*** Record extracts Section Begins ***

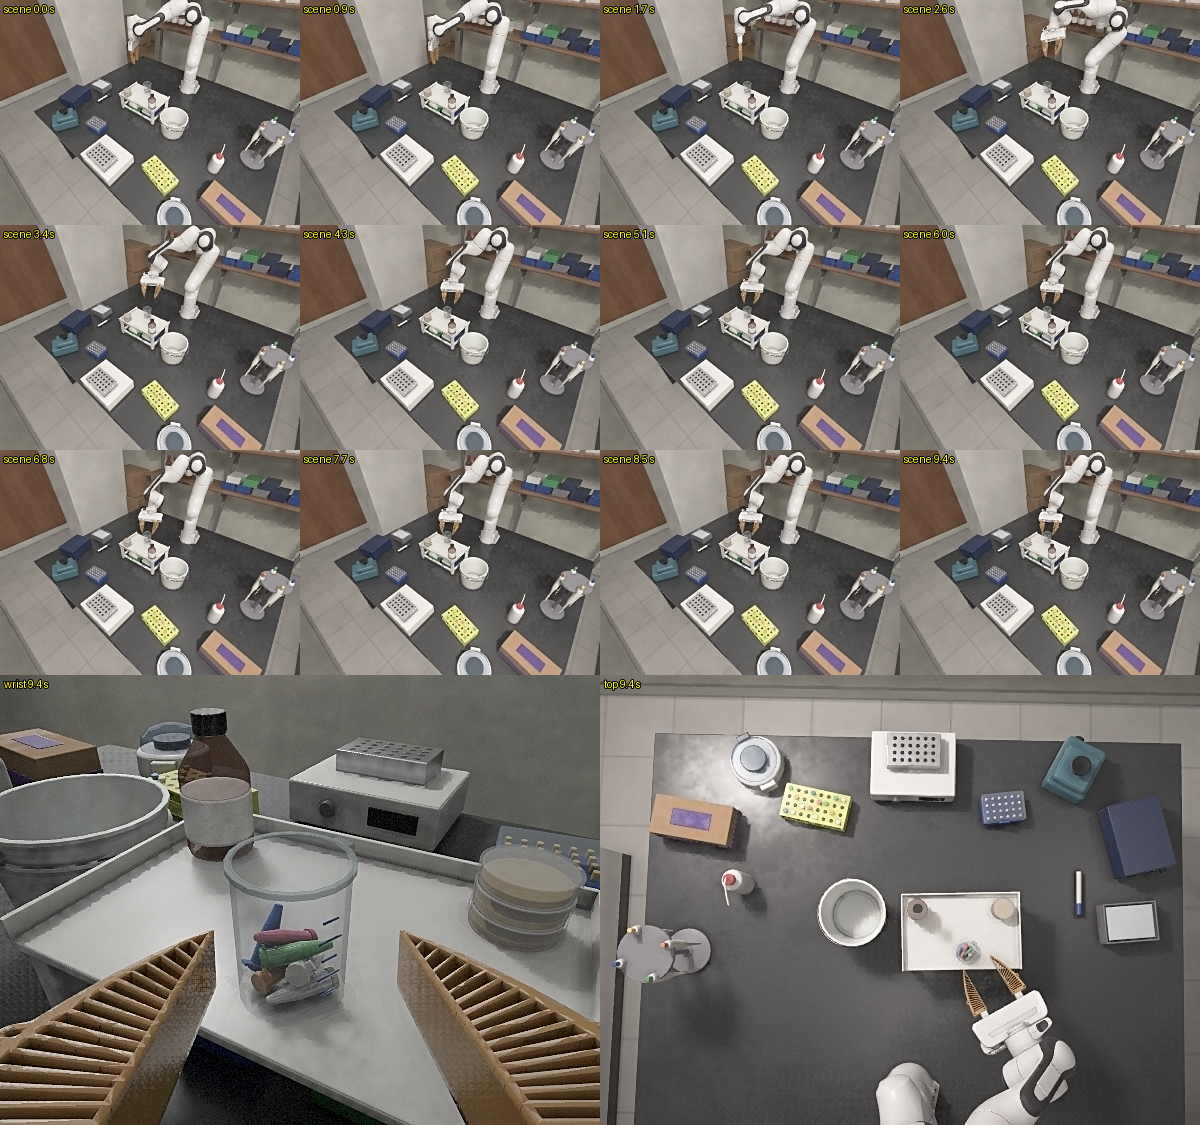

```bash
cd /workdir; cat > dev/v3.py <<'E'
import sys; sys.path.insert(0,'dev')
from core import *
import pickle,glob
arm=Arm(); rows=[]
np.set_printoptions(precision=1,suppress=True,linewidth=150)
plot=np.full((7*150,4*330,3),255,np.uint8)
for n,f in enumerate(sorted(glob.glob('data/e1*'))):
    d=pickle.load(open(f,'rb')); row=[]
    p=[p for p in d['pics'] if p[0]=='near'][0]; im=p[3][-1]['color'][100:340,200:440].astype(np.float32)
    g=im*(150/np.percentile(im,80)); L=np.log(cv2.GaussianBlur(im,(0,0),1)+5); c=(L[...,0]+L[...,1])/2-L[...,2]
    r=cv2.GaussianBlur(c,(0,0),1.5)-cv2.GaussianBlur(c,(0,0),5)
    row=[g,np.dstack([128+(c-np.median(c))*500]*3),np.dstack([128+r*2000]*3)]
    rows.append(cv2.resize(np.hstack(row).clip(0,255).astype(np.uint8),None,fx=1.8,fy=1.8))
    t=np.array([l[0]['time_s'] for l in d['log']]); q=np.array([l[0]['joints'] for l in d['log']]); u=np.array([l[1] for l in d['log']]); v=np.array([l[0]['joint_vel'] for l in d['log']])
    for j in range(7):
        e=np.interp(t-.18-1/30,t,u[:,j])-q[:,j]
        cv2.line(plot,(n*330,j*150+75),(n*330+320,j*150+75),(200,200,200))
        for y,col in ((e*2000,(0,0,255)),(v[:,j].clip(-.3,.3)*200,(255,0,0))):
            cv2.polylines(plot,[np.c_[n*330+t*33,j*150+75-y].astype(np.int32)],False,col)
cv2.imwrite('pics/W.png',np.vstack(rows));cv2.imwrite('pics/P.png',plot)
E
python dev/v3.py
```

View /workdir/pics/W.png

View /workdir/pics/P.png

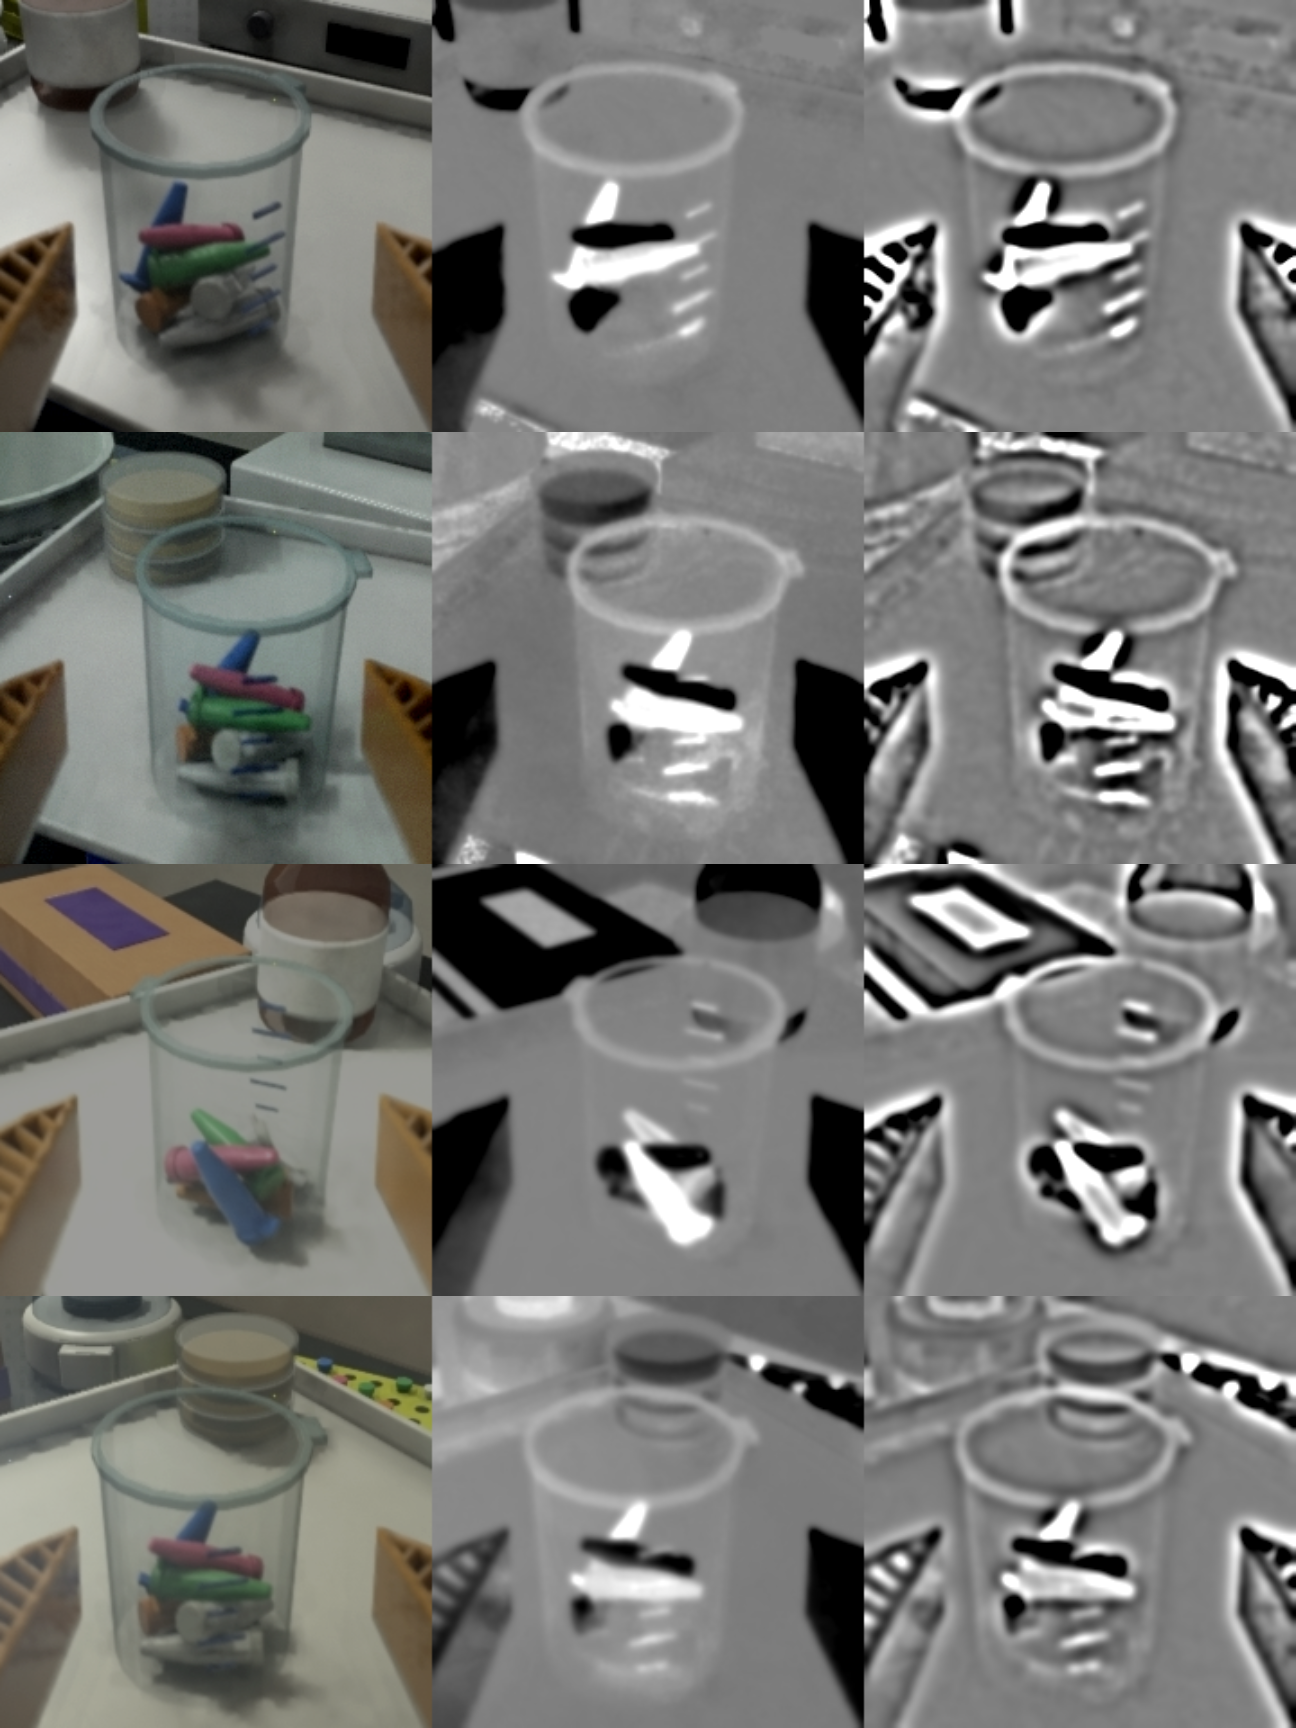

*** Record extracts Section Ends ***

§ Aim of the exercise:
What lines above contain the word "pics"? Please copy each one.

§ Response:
    p=[p for p in d['pics'] if p[0]=='near'][0]; im=p[3][-1]['color'][100:340,200:440].astype(np.float32)
cv2.imwrite('pics/W.png',np.vstack(rows));cv2.imwrite('pics/P.png',plot)
View /workdir/pics/W.png
View /workdir/pics/P.png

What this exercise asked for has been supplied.